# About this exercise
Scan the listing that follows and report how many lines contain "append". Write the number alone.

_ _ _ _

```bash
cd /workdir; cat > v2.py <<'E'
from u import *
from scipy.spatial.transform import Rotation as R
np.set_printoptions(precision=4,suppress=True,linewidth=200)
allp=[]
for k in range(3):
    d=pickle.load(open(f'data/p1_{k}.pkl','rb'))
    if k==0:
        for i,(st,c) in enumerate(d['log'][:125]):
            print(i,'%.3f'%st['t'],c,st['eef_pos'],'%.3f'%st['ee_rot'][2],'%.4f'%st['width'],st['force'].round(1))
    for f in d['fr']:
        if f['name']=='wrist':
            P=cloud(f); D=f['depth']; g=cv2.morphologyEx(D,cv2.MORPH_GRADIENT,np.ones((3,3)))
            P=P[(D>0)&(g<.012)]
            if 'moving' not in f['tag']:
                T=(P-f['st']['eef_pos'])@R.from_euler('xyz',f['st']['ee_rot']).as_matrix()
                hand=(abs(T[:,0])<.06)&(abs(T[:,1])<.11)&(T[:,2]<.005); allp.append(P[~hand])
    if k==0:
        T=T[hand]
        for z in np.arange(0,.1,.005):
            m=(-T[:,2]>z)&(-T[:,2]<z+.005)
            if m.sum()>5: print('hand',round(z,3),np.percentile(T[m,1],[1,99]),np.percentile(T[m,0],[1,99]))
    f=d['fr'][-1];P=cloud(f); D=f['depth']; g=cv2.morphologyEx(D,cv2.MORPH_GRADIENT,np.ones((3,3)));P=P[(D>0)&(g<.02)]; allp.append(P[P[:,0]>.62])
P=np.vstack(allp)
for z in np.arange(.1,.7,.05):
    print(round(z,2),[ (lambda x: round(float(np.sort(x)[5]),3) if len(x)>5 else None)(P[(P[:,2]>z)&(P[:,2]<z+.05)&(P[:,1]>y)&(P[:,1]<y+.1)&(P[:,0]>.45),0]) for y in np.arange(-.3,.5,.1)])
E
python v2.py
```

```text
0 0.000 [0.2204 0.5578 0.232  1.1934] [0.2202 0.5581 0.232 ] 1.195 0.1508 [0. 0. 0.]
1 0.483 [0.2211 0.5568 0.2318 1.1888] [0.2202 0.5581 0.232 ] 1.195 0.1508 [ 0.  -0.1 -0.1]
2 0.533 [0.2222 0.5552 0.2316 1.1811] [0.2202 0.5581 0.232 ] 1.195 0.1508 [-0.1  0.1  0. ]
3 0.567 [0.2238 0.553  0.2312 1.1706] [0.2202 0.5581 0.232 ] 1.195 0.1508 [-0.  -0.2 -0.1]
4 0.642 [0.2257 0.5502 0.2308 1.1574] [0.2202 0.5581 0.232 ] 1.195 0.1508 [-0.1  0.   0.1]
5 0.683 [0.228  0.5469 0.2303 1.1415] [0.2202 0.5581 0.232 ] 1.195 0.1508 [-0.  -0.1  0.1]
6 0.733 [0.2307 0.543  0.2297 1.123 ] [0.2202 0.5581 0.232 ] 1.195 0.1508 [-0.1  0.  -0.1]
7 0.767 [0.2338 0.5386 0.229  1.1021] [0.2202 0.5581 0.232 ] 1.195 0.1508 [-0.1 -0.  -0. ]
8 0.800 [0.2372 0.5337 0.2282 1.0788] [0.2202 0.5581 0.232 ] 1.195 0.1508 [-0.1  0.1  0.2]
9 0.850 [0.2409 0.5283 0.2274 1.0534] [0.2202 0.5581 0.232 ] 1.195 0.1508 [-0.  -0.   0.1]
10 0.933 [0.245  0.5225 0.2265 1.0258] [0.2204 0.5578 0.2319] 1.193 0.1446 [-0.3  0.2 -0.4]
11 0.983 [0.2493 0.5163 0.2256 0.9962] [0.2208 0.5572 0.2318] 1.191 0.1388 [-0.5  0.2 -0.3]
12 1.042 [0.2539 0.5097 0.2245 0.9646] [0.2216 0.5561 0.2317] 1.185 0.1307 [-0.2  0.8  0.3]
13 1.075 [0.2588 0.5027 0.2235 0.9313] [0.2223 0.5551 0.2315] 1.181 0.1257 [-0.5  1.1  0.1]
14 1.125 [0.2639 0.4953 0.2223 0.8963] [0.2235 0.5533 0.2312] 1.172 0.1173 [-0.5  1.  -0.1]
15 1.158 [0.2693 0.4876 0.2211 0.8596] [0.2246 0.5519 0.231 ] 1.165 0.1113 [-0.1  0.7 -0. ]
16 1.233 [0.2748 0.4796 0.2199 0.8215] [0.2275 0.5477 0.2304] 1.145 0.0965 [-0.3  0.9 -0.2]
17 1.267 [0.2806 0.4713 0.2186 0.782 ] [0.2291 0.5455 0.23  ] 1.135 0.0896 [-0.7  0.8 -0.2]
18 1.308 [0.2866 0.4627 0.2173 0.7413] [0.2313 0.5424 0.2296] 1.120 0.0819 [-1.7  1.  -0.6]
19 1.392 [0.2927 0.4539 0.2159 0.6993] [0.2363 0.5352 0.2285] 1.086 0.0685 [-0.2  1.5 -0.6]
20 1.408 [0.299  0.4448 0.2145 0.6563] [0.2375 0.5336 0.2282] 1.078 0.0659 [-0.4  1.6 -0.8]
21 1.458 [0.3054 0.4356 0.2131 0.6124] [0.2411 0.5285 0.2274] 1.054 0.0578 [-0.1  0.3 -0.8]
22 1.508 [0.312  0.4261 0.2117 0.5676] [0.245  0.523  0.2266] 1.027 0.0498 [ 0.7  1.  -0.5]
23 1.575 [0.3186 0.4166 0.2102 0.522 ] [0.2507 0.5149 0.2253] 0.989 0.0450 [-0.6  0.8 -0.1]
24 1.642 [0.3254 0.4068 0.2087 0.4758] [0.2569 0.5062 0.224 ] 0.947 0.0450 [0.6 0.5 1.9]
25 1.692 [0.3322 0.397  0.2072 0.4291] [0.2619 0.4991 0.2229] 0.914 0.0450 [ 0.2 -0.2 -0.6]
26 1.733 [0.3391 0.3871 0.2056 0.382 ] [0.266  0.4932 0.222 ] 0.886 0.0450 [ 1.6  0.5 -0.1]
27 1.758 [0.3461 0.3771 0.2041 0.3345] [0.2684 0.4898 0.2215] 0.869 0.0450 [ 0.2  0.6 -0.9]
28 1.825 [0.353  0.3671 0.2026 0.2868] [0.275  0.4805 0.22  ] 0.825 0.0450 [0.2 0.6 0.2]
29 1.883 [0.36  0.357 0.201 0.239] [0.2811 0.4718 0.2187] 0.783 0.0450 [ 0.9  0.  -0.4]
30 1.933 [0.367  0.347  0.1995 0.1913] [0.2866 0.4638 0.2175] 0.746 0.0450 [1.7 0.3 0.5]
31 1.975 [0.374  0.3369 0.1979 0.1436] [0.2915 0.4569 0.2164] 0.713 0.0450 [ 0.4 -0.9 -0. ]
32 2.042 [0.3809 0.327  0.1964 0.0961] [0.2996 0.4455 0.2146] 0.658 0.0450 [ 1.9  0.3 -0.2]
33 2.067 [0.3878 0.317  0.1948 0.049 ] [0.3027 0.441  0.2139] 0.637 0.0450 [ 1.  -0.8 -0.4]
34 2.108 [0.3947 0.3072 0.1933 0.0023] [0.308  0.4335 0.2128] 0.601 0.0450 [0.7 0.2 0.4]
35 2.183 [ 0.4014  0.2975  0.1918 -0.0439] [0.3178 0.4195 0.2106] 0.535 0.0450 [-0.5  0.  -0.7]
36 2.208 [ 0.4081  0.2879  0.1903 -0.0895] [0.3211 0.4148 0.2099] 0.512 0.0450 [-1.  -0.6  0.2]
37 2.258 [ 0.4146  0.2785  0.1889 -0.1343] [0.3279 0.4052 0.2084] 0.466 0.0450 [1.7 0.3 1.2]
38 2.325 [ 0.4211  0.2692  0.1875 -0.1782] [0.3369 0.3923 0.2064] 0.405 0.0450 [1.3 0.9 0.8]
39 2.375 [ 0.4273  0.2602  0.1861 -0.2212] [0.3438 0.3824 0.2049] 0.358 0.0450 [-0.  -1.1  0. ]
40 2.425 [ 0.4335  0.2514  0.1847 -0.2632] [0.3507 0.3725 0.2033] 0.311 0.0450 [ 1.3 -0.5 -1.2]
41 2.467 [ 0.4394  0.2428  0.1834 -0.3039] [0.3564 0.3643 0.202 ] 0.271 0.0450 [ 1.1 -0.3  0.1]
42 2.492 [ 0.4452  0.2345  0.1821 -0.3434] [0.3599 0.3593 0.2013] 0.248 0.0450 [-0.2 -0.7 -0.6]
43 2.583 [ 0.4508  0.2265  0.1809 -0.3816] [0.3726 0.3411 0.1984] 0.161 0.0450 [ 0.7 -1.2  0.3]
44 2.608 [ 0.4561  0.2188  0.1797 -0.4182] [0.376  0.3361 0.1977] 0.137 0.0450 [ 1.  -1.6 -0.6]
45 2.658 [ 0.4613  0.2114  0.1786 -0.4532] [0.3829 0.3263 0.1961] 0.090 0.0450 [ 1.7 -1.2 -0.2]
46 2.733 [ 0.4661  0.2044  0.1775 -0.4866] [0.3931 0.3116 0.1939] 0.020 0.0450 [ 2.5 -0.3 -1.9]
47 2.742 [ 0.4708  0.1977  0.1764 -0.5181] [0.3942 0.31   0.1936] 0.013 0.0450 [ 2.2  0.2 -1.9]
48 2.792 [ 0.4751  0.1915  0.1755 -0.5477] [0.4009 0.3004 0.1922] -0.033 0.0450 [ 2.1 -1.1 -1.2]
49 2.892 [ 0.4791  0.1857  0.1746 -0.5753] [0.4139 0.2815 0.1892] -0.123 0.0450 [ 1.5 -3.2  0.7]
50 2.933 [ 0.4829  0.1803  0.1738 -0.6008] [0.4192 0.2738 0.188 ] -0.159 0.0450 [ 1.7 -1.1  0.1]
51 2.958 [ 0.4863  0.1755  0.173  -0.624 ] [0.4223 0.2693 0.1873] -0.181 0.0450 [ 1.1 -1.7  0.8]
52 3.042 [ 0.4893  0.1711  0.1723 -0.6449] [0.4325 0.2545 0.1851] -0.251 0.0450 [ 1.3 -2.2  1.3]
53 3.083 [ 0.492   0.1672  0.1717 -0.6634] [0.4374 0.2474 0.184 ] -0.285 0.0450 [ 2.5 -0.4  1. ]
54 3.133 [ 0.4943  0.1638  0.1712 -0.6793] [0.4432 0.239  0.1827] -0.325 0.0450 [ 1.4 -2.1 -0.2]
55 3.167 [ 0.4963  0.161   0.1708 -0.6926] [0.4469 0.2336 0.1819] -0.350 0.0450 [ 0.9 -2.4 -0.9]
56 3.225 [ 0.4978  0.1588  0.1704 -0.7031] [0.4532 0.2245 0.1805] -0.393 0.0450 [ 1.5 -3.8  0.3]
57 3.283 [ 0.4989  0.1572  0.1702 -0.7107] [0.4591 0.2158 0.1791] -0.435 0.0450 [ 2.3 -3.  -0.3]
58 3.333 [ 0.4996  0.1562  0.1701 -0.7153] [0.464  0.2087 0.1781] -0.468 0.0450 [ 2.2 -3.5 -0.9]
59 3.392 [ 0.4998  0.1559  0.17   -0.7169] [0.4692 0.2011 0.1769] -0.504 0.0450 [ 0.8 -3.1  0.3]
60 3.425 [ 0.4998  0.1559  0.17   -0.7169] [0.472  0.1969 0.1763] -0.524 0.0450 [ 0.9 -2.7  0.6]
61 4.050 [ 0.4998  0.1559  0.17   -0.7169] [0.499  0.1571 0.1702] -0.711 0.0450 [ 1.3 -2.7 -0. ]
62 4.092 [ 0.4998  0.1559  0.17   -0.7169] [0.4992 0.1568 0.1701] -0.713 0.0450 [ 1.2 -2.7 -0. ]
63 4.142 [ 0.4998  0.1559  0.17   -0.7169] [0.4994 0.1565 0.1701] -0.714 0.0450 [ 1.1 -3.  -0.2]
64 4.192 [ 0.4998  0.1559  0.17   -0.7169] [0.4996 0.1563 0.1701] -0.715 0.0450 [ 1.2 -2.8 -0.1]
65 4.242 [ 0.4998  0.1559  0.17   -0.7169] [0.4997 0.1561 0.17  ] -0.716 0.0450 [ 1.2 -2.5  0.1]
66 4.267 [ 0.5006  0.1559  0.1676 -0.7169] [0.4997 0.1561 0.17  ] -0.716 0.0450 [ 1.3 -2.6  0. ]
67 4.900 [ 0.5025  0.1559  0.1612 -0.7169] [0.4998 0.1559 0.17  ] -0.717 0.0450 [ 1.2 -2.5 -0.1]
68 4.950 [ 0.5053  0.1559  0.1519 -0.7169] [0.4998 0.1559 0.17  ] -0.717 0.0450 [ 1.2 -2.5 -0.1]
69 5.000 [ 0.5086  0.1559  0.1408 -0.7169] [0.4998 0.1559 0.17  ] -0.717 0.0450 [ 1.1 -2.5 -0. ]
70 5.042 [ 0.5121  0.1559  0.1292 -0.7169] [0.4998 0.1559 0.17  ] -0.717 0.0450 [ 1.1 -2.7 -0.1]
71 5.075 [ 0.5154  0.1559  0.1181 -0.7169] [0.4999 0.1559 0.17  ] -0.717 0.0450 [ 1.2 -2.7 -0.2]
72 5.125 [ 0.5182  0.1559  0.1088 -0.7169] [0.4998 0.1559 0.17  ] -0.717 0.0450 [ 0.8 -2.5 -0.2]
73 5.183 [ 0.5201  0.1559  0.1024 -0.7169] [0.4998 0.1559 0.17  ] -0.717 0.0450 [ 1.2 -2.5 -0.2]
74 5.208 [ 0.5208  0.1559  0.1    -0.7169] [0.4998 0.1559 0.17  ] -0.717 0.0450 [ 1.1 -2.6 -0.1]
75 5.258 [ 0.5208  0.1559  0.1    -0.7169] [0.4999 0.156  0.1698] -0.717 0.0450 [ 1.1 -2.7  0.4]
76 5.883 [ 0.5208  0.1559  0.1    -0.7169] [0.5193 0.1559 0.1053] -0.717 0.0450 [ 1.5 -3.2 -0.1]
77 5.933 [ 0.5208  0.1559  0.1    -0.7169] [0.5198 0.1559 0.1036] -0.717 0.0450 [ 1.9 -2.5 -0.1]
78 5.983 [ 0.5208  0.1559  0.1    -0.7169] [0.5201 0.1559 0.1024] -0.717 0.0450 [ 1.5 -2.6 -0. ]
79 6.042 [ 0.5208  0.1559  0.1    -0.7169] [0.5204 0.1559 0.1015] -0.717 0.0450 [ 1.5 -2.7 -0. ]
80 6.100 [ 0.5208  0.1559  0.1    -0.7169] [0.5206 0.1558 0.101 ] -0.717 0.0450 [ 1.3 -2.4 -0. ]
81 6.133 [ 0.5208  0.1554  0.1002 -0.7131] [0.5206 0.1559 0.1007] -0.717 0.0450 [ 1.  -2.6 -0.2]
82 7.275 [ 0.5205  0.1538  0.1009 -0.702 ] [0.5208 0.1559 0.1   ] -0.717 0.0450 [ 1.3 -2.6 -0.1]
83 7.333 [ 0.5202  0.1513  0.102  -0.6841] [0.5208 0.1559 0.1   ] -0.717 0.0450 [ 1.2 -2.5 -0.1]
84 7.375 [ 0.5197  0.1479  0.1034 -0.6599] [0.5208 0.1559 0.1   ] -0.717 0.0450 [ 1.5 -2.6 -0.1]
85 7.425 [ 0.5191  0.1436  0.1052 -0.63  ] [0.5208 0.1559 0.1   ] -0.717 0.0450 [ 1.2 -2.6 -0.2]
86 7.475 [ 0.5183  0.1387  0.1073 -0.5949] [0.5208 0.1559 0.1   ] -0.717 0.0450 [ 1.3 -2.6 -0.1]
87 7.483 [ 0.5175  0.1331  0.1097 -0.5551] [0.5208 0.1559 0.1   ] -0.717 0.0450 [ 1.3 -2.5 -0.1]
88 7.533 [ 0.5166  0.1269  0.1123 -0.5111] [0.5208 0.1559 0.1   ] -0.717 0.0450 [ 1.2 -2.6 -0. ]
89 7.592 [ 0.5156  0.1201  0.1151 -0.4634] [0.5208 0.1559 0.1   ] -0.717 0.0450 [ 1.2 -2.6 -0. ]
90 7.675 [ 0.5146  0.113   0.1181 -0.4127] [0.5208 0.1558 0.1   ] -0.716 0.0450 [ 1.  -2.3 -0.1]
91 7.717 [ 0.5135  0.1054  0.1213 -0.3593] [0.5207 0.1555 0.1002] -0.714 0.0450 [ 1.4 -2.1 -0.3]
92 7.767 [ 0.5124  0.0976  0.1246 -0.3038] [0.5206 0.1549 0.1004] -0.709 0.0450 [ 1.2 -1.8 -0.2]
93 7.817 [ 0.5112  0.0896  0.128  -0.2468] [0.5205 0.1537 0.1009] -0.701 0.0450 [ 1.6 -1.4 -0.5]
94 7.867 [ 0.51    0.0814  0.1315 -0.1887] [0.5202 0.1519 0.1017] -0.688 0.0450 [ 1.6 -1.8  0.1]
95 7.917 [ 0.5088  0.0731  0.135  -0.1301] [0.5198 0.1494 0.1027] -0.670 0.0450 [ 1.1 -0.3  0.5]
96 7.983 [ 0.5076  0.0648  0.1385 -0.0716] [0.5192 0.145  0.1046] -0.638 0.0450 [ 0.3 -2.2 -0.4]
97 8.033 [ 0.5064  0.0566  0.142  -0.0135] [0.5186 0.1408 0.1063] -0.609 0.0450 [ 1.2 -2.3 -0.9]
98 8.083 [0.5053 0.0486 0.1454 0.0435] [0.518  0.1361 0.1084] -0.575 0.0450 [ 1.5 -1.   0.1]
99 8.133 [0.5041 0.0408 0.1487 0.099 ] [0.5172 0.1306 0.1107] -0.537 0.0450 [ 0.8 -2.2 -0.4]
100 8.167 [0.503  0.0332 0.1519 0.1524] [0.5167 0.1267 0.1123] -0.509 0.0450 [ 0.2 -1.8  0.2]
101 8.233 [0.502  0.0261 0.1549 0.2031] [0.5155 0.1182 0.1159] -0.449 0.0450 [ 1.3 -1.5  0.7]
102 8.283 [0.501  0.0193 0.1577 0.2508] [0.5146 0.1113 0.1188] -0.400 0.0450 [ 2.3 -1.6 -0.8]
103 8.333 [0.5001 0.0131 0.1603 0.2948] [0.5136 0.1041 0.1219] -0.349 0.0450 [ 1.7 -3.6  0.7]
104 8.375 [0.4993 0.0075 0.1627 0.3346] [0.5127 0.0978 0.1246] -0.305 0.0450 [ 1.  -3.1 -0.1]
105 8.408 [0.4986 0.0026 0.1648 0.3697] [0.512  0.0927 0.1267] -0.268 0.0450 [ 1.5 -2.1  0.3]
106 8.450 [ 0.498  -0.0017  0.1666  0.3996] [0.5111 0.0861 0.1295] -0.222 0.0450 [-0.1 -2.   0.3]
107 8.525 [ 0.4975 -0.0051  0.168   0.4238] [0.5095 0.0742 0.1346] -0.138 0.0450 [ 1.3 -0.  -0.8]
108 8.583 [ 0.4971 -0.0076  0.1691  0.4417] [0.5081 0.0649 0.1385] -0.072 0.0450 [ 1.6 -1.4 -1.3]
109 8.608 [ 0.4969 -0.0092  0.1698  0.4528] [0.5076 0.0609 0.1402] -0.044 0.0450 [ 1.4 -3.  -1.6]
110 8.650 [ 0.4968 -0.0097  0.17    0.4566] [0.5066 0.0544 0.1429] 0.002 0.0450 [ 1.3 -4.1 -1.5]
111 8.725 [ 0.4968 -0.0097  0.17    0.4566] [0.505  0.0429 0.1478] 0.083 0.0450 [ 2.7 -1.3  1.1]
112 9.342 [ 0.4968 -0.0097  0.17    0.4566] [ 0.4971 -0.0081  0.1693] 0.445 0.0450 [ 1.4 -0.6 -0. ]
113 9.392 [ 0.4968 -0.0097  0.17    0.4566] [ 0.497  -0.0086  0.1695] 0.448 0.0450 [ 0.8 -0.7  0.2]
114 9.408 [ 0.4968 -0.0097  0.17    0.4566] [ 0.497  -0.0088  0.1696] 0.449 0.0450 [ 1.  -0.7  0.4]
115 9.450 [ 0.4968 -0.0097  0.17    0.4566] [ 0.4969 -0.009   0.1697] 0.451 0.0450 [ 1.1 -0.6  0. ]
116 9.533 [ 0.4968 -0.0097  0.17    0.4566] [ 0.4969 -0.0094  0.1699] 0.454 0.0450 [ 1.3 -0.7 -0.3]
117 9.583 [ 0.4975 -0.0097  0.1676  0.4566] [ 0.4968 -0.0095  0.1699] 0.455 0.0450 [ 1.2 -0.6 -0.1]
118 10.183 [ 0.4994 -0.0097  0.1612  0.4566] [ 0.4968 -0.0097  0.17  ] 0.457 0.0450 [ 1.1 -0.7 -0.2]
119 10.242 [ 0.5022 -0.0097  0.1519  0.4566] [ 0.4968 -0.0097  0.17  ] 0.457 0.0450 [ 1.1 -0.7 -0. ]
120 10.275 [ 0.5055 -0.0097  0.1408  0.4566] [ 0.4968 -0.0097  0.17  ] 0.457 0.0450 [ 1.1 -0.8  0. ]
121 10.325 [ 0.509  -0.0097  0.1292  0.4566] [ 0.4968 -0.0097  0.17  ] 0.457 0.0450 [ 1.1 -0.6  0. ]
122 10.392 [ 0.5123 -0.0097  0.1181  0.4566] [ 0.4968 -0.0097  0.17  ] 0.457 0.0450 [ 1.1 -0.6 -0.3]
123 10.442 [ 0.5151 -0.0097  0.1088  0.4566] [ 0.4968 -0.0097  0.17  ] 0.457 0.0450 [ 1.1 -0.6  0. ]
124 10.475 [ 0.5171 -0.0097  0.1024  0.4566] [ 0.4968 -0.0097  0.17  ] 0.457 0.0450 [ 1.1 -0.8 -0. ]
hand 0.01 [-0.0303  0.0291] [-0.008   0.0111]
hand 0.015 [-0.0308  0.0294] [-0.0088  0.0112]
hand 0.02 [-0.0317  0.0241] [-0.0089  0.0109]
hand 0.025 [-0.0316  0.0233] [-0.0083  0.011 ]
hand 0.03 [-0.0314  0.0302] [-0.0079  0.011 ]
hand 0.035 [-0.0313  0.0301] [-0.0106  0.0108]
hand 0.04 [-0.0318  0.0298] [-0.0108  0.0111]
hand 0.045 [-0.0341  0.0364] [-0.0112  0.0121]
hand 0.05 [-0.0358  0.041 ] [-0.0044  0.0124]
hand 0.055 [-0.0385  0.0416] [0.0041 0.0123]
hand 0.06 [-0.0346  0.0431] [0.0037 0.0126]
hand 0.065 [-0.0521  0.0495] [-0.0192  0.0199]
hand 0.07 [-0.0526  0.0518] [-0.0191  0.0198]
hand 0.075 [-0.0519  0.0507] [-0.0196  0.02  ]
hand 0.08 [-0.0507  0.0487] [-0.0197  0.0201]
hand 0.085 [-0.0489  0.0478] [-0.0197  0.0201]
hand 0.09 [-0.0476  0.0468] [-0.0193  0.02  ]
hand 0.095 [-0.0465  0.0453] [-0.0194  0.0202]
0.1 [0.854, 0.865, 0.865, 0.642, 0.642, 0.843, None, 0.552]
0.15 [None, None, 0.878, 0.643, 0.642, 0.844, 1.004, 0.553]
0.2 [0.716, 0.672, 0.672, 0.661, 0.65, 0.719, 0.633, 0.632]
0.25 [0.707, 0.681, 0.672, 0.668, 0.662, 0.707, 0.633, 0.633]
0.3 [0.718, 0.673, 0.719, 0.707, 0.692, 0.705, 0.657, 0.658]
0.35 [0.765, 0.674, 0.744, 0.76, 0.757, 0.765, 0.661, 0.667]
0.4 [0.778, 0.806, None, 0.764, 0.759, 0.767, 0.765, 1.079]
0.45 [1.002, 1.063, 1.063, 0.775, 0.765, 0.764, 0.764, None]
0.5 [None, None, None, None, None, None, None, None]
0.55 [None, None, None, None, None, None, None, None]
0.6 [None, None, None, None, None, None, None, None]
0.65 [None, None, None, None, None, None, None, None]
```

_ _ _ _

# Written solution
2